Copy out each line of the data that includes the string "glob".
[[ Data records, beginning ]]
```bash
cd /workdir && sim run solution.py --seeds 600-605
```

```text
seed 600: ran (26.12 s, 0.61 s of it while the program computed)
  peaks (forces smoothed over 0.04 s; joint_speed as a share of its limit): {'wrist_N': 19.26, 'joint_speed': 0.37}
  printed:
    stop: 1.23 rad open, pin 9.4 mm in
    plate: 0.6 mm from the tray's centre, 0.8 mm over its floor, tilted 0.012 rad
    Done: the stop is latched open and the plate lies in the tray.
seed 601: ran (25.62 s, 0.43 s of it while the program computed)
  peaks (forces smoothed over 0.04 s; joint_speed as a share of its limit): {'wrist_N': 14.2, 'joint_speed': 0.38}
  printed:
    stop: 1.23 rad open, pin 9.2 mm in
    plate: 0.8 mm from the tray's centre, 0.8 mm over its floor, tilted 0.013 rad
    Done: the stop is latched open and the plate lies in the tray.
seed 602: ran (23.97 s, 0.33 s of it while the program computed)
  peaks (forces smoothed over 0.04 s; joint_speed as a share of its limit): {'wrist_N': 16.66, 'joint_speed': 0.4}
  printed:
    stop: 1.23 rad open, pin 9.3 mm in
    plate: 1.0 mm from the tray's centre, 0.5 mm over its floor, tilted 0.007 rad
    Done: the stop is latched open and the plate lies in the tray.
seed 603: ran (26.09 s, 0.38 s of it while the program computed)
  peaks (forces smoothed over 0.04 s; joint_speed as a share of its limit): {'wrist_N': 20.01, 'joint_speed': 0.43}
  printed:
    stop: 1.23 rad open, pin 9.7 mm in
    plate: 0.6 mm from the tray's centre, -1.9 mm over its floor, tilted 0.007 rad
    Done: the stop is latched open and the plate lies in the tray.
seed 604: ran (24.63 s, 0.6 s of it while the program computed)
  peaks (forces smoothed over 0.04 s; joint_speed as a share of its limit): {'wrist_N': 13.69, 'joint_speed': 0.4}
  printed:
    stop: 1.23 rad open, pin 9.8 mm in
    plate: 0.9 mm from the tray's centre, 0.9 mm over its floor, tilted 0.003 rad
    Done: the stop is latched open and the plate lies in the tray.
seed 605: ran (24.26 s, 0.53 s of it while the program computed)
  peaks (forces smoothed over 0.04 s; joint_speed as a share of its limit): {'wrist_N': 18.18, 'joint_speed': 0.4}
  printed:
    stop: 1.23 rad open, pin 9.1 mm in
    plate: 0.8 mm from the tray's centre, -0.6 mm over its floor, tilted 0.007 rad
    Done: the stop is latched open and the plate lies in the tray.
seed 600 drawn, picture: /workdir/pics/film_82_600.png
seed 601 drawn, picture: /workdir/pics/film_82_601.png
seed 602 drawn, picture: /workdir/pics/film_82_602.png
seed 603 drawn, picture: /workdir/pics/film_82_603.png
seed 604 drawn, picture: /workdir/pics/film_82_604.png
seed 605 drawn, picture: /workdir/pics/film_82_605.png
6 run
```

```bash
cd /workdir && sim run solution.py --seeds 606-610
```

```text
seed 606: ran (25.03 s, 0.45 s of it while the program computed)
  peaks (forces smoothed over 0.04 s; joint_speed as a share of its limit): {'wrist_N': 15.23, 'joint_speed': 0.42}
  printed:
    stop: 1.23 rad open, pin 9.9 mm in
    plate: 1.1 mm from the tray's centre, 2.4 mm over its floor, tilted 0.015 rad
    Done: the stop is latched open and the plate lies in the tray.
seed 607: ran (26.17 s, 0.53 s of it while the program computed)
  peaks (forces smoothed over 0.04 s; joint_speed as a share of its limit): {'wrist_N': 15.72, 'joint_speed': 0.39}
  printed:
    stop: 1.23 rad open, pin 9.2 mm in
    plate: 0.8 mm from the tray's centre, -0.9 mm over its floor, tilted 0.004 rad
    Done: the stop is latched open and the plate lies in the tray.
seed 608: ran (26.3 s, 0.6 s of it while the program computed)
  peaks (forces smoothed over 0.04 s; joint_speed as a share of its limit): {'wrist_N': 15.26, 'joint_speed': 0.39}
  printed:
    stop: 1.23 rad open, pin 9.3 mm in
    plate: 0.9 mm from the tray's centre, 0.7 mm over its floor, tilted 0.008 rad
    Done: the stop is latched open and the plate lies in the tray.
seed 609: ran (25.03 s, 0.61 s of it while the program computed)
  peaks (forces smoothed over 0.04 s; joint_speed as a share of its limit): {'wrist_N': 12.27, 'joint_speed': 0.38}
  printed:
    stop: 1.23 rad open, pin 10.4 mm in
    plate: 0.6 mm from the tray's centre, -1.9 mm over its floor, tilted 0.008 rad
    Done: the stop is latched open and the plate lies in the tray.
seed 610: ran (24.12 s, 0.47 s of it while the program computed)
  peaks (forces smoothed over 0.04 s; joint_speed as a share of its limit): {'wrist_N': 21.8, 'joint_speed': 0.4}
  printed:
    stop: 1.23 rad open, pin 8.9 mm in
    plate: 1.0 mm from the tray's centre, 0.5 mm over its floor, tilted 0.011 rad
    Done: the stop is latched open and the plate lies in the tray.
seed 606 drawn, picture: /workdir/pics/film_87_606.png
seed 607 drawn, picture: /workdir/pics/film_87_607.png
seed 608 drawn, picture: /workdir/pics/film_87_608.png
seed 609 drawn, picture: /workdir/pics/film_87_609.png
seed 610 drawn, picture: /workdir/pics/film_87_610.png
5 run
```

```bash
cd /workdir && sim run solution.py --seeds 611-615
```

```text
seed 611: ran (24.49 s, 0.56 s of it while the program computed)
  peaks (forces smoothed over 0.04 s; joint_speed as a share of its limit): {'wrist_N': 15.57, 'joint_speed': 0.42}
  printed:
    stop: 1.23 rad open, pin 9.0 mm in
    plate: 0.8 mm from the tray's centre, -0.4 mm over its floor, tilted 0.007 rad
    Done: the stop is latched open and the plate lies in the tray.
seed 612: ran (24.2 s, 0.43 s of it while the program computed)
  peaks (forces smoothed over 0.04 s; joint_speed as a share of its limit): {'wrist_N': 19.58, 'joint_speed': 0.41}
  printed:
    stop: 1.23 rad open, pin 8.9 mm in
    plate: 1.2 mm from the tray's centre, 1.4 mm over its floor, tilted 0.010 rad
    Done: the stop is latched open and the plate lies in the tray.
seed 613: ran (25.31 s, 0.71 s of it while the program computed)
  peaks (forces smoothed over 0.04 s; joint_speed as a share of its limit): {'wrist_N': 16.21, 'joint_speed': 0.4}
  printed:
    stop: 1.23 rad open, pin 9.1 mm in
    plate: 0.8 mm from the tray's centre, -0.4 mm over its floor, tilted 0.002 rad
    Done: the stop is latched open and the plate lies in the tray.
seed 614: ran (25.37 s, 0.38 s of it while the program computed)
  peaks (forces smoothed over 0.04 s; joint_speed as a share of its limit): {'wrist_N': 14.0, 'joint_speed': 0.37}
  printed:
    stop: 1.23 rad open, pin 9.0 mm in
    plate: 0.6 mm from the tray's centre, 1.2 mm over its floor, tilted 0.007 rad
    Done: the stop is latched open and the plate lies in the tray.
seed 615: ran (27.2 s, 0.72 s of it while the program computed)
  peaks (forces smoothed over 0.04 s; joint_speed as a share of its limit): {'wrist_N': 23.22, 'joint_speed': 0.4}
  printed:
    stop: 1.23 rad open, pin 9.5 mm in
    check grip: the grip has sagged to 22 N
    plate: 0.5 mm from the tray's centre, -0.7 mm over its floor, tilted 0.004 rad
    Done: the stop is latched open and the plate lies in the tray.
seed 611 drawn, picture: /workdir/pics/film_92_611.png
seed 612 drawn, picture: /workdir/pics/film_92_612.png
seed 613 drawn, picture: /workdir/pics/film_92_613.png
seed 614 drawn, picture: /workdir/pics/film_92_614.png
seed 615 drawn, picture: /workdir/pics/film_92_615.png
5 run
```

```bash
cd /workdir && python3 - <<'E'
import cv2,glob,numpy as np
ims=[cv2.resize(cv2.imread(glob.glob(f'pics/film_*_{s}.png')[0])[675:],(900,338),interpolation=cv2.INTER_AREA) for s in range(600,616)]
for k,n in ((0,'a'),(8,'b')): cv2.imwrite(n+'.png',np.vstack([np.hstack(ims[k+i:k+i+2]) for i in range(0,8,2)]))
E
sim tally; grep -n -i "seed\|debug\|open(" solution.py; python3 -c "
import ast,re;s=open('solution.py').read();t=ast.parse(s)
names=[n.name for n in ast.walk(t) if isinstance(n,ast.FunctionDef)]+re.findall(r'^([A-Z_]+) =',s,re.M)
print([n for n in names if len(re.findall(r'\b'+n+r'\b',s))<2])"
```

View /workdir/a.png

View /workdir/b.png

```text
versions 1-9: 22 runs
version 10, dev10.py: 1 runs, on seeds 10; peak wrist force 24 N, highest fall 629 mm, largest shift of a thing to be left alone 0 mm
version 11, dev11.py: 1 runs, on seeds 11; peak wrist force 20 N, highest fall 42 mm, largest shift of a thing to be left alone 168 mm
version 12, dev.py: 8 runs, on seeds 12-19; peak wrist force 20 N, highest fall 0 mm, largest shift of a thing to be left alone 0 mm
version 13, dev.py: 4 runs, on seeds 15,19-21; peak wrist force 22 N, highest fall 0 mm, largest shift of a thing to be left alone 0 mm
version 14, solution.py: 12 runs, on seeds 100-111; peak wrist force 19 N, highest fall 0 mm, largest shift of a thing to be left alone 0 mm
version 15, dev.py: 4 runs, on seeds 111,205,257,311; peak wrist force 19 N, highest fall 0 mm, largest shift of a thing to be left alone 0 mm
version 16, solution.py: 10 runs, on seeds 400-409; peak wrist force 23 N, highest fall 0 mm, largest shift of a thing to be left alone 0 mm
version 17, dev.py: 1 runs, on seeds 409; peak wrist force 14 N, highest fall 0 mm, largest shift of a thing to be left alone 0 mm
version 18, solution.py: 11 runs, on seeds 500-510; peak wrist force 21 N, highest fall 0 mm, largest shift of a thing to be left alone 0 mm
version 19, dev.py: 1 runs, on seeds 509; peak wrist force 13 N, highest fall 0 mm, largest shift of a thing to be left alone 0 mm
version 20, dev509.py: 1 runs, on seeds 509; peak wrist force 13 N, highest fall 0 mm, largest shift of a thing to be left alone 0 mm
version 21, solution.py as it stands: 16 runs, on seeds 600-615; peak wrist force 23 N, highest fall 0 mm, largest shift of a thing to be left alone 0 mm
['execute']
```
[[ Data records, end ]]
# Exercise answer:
import cv2,glob,numpy as np
ims=[cv2.resize(cv2.imread(glob.glob(f'pics/film_*_{s}.png')[0])[675:],(900,338),interpolation=cv2.INTER_AREA) for s in range(600,616)]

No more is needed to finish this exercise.